The effect of Tanaka's heavy workload will not be known until a couple of years down the line but Matsuzaka and Darvish set two very different precedents. Tanaka, like Matsuzaka, threw an extreme number of pitches during his high school. Like Matsuzaka, Tanaka is not a big pitcher (Matsuzaka was listed at six feet, but was an inch or two under in reality. Tanaka is listed at 6'2). Matsuzaka's shoulder was clean and healthy when he came over to the states. A couple years later, he was under the knife of Dr. Lewis Yocum.
On top of the pitch count concerns, it is not yet known how he will adapt to the American style of care for pitchers.
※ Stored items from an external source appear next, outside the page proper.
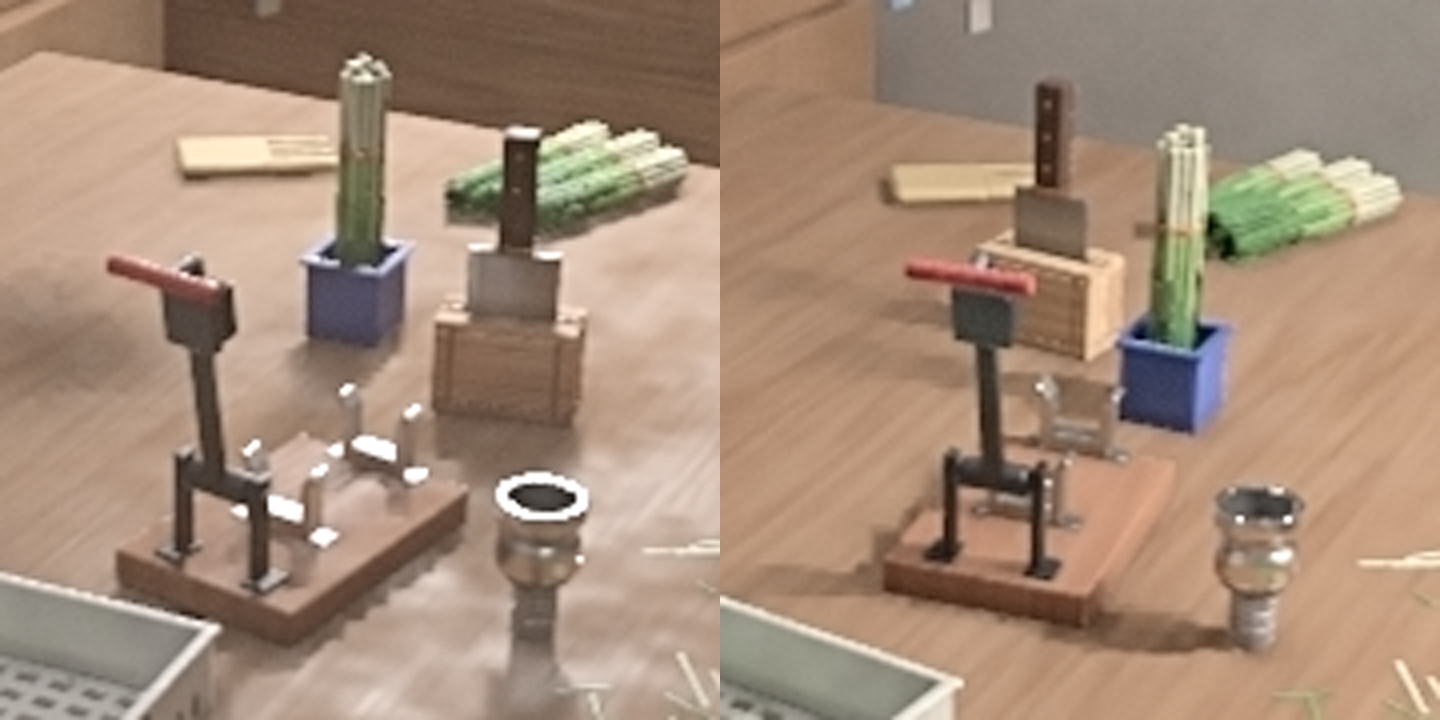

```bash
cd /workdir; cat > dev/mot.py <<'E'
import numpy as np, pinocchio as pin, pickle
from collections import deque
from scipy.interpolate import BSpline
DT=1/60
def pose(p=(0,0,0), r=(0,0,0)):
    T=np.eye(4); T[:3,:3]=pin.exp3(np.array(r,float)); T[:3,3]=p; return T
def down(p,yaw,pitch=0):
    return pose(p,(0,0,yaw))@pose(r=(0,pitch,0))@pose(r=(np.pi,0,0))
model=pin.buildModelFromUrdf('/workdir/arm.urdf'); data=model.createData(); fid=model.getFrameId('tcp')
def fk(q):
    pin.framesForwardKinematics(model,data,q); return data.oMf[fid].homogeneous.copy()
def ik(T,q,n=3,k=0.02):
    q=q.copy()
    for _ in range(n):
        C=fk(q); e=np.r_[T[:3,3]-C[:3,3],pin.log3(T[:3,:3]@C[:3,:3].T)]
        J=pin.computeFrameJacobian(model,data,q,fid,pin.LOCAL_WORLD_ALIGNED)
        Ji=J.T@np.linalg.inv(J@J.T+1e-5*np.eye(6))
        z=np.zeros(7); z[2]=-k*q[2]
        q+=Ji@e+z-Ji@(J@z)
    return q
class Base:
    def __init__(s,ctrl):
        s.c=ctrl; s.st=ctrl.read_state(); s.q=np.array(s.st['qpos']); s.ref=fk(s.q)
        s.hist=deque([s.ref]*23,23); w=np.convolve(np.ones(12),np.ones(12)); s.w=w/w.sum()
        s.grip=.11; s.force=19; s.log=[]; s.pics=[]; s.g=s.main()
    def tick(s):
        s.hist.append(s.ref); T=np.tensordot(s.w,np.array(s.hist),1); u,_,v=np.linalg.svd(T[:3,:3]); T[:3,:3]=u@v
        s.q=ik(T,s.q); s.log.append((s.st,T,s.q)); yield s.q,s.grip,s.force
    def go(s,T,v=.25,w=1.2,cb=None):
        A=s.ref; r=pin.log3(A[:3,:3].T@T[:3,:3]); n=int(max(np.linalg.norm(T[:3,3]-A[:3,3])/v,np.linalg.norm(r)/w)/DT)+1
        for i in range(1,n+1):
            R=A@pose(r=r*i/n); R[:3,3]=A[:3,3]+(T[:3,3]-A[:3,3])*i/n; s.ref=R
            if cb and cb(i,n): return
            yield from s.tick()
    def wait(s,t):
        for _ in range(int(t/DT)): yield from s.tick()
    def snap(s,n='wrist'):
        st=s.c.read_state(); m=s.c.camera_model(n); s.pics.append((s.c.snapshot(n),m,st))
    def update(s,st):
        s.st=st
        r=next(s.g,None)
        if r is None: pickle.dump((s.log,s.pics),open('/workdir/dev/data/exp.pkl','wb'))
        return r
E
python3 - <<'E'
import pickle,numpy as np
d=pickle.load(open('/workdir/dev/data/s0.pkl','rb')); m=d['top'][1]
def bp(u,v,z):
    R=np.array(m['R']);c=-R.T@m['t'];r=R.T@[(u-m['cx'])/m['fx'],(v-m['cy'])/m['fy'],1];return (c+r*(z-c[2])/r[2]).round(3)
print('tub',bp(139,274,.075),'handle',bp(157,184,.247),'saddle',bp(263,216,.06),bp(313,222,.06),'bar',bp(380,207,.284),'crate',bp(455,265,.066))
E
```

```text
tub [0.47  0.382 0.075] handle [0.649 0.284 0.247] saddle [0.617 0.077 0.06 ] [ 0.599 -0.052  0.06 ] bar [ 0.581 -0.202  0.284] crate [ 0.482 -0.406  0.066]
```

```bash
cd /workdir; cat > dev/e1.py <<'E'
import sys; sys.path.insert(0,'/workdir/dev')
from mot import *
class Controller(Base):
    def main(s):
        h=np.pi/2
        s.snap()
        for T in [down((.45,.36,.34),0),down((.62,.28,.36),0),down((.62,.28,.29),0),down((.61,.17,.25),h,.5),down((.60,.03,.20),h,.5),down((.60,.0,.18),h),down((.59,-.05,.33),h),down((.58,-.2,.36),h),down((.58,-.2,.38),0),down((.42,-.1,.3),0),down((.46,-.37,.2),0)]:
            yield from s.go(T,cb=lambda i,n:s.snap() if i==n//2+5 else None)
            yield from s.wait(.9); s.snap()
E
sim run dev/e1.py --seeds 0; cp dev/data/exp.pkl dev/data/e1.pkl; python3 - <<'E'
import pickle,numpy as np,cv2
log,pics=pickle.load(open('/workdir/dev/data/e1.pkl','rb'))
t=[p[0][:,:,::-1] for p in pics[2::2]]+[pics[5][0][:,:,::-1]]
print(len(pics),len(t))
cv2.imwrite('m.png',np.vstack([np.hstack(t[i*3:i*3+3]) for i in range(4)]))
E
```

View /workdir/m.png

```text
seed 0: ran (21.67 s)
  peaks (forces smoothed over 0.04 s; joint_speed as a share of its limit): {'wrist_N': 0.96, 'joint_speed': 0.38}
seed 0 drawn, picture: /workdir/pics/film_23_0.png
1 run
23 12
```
Matsuzaka famously stuck to his own Japanese routine, a likely root for the series of arm injuries he struggles with to this day. There is also concern about Tanaka's flat fastball, a result of his height. How his fastball plays in America will play a huge factor in how the rest of his pitch repertoire translates to America. Tanaka's success depends on a how a large amount of variables fall.
Tanaka is already over-hyped and if Bowden's informed, middle-ground evaluation of Tanaka stands to be true, he will be worth nowhere near the astronomical contract he is set to receive. In the end, Tanaka has as much a chance of being another Darvish-eque success as he does a Matsuzaka-esque flop.